We now turn to whether the adjustments in the deficiency notice are attributable to affected items that flow from the partnership gain issue so that we lack jurisdiction over them here. Petitioner argues that respondent's recharacterization of the CRAT distributions under the CRAT anti-abuse regulation and the related penalties are not affected items. 5 We disagree. Both items are in fact affected items that must await a determination of the partnership gain issue at the partnership level.
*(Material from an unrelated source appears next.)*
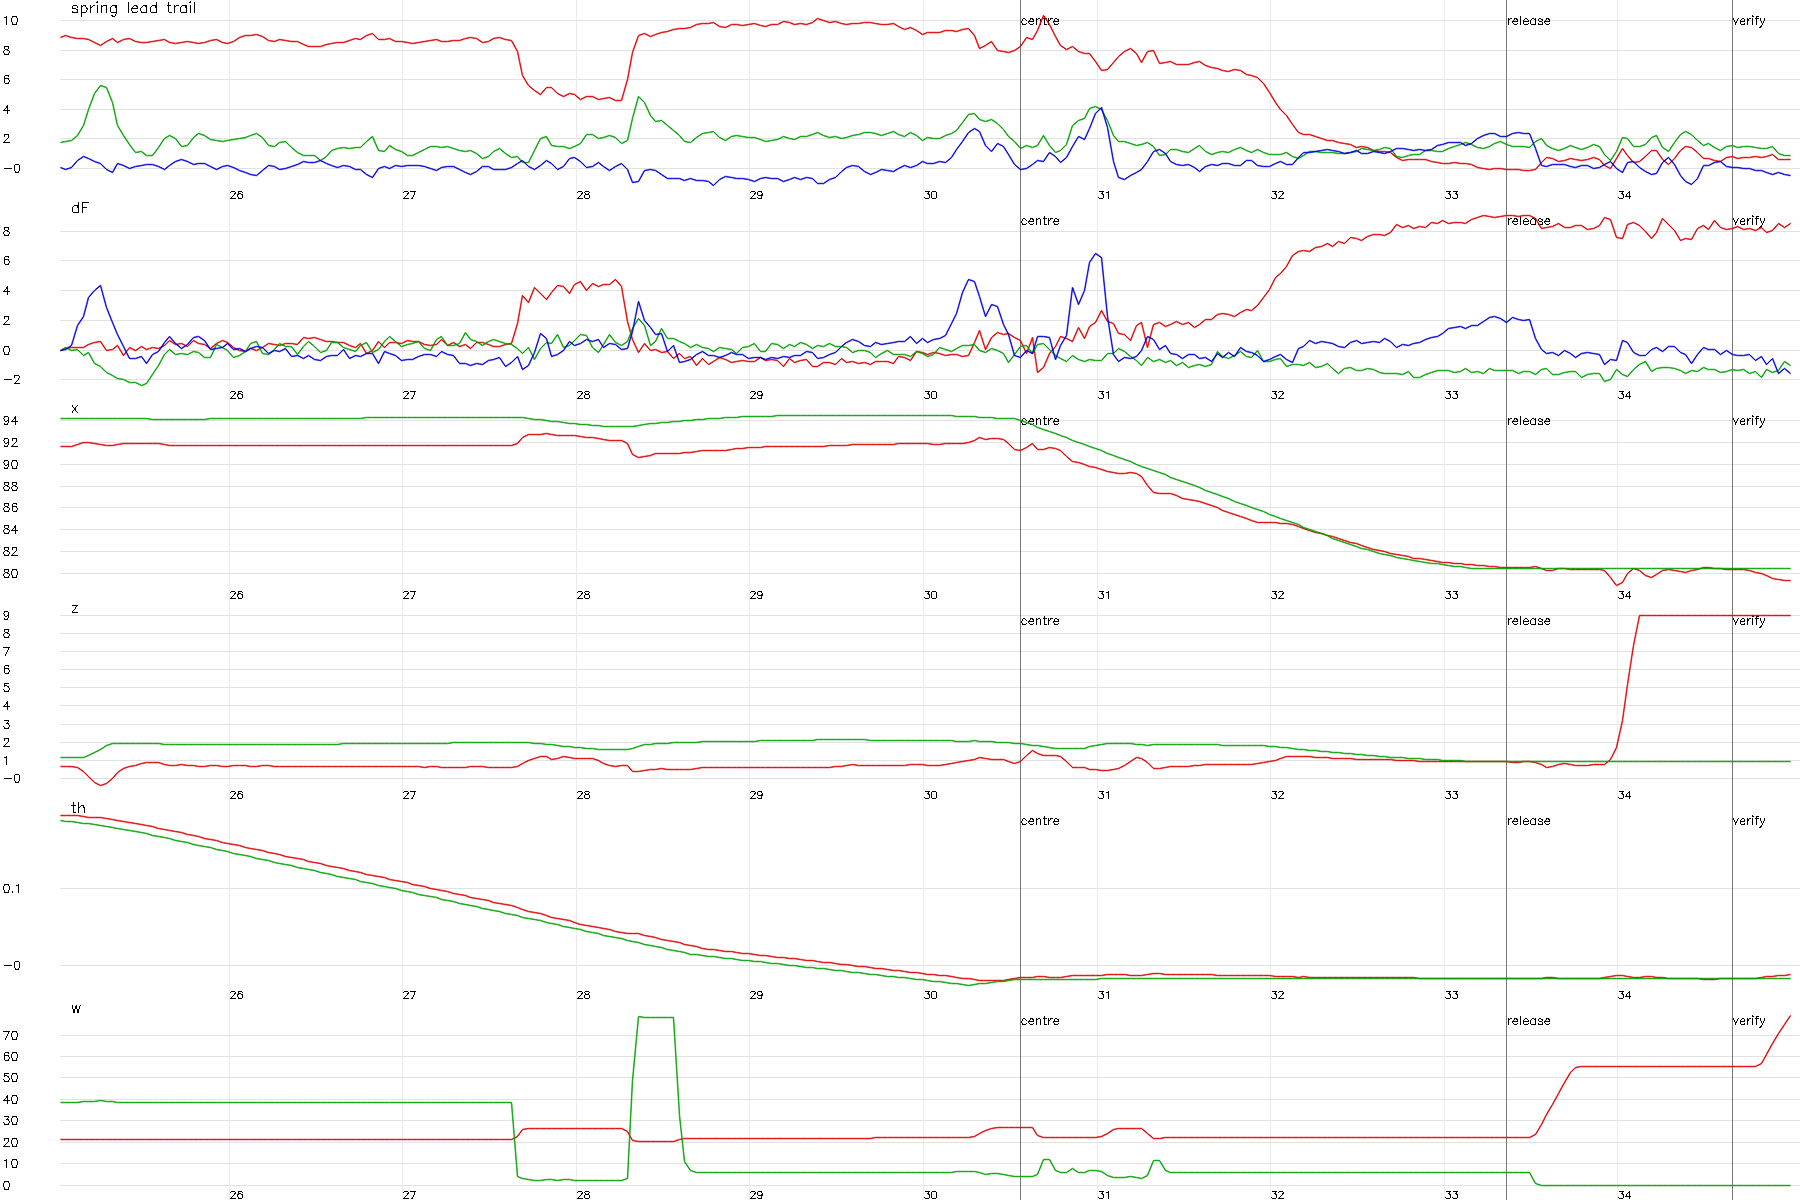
An affected item is any item to the extent such item is affected by a partnership item. See sec. 6231(a)(5). Further, any item whose existence or amount is dependent on a partnership item is an affected item. See Maxwell v. Commissioner, supra at 791. Recharacterization of the CRAT distributions, whether under section 664(b)6 or the CRAT anti-abuse regulation, depends upon a final determination of the partnership gain issue. We must await the conclusion of the partnership-level proceeding to know the timing and amount of the partnership gain issue. We may then determine the character of the CRAT distributions, either as gain or return of corpus, under section 664(b). We must know the character of the CRAT distributions under section 664(b) to determine whether the CRAT anti-abuse regulation applies at all to recharacterize a return of corpus as capital gain income. 7 Accordingly, we hold that the operation of the CRAT anti-abuse regulation is an affected item. 8
In addition, respondent determined that petitioner is liable for accuracy-related penalties under section 6662 for the years at issue. The penalties do not arise from the adjustments in the FPAA. Instead, these penalties depend upon operation of the CRAT anti-abuse regulation. Accordingly, the penalties are affected items that must await determinations at the partnership level. See Meruelo v. Commissioner, 132 T.C. __, __ (2009) (slip op. at 20-21).
III. ConclusionWe conclude that respondent improperly issued the deficiency notice recharacterizing the CRAT distributions before the decision of this Court has become final in the ongoing partnership-level proceeding. Accordingly, we hold that the deficiency notice is invalid and there is no jurisdictional basis upon which this Court may consider the adjustments.
We have considered all the arguments of the parties, and, to the extent we have not addressed them, we find them to be irrelevant, moot, or meritless.
To reflect the foregoing,
An appropriate order of dismissal for lack of jurisdiction will be entered.